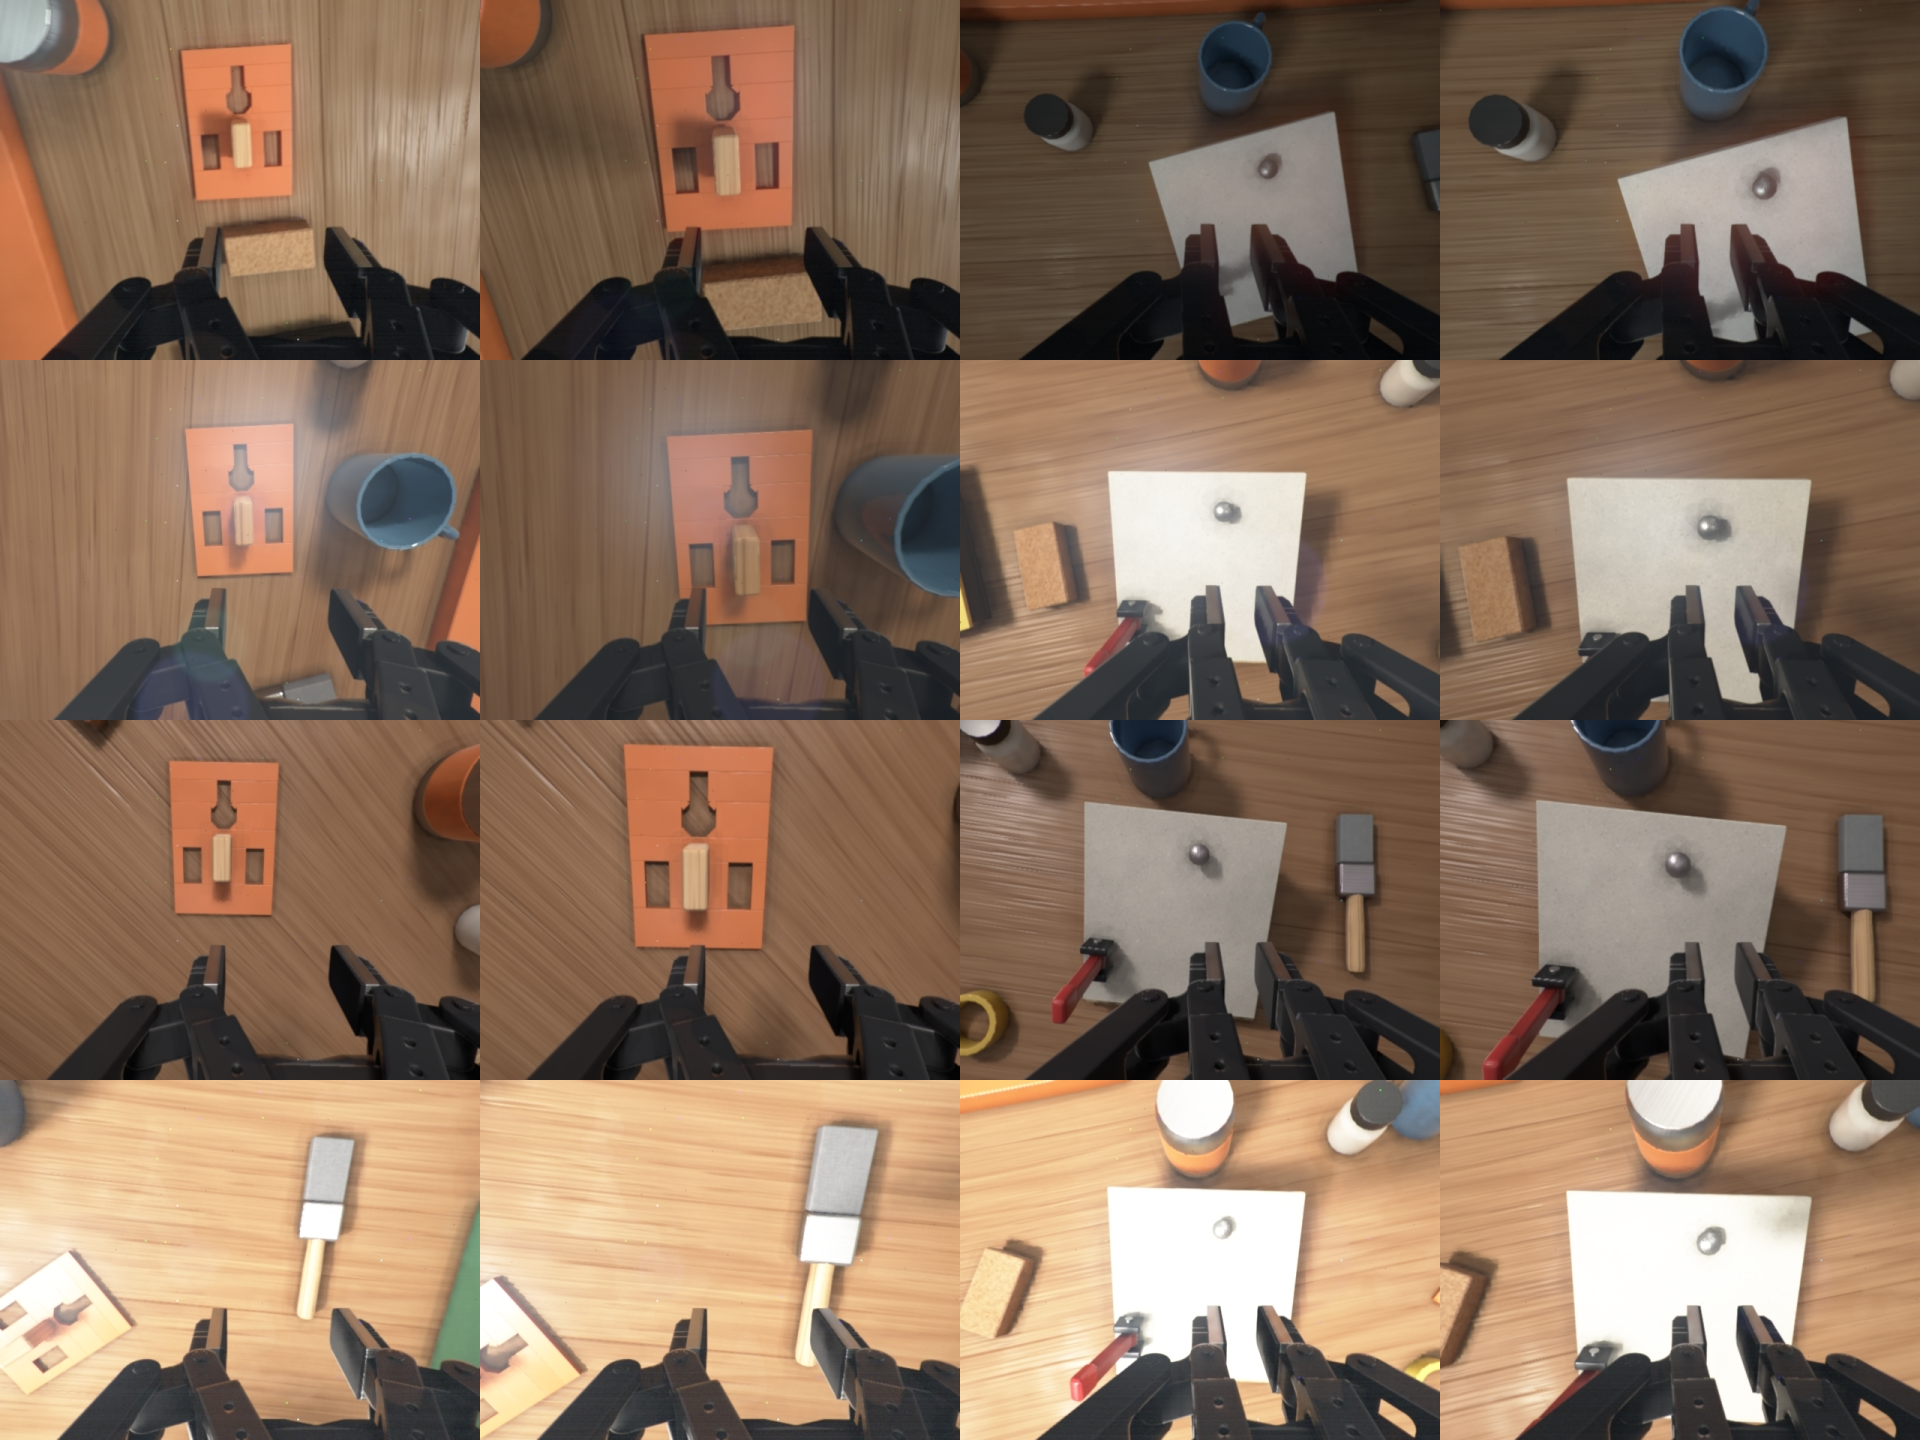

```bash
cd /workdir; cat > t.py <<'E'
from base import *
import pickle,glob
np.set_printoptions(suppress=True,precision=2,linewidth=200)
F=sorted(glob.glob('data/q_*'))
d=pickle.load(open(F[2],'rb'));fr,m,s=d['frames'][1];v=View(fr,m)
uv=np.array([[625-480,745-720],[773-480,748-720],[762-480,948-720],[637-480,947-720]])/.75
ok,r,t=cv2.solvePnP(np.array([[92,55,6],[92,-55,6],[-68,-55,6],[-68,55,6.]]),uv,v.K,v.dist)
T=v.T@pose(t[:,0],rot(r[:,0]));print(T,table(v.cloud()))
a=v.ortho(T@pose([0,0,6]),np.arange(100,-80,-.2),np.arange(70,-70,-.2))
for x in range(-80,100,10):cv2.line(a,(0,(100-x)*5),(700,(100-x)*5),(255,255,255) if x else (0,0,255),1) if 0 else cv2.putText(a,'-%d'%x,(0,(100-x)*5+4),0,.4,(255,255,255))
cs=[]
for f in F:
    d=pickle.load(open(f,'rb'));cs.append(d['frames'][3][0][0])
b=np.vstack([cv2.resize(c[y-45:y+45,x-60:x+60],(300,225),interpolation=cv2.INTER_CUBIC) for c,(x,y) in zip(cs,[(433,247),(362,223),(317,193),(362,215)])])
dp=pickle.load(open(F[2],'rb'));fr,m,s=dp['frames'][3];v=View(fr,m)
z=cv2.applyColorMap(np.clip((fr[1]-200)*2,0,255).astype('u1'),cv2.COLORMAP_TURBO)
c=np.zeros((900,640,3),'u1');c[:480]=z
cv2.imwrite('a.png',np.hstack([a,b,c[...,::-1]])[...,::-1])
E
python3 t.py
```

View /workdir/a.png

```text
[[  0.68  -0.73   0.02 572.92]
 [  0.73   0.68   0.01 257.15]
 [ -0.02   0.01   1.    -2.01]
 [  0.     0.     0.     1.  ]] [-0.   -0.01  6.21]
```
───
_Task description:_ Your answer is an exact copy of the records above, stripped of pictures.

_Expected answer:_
```bash
cd /workdir; cat > t.py <<'E'
from base import *
import pickle,glob
np.set_printoptions(suppress=True,precision=2,linewidth=200)
F=sorted(glob.glob('data/q_*'))
d=pickle.load(open(F[2],'rb'));fr,m,s=d['frames'][1];v=View(fr,m)
uv=np.array([[625-480,745-720],[773-480,748-720],[762-480,948-720],[637-480,947-720]])/.75
ok,r,t=cv2.solvePnP(np.array([[92,55,6],[92,-55,6],[-68,-55,6],[-68,55,6.]]),uv,v.K,v.dist)
T=v.T@pose(t[:,0],rot(r[:,0]));print(T,table(v.cloud()))
a=v.ortho(T@pose([0,0,6]),np.arange(100,-80,-.2),np.arange(70,-70,-.2))
for x in range(-80,100,10):cv2.line(a,(0,(100-x)*5),(700,(100-x)*5),(255,255,255) if x else (0,0,255),1) if 0 else cv2.putText(a,'-%d'%x,(0,(100-x)*5+4),0,.4,(255,255,255))
cs=[]
for f in F:
    d=pickle.load(open(f,'rb'));cs.append(d['frames'][3][0][0])
b=np.vstack([cv2.resize(c[y-45:y+45,x-60:x+60],(300,225),interpolation=cv2.INTER_CUBIC) for c,(x,y) in zip(cs,[(433,247),(362,223),(317,193),(362,215)])])
dp=pickle.load(open(F[2],'rb'));fr,m,s=dp['frames'][3];v=View(fr,m)
z=cv2.applyColorMap(np.clip((fr[1]-200)*2,0,255).astype('u1'),cv2.COLORMAP_TURBO)
c=np.zeros((900,640,3),'u1');c[:480]=z
cv2.imwrite('a.png',np.hstack([a,b,c[...,::-1]])[...,::-1])
E
python3 t.py
```

View /workdir/a.png

```text
[[  0.68  -0.73   0.02 572.92]
 [  0.73   0.68   0.01 257.15]
 [ -0.02   0.01   1.    -2.01]
 [  0.     0.     0.     1.  ]] [-0.   -0.01  6.21]
```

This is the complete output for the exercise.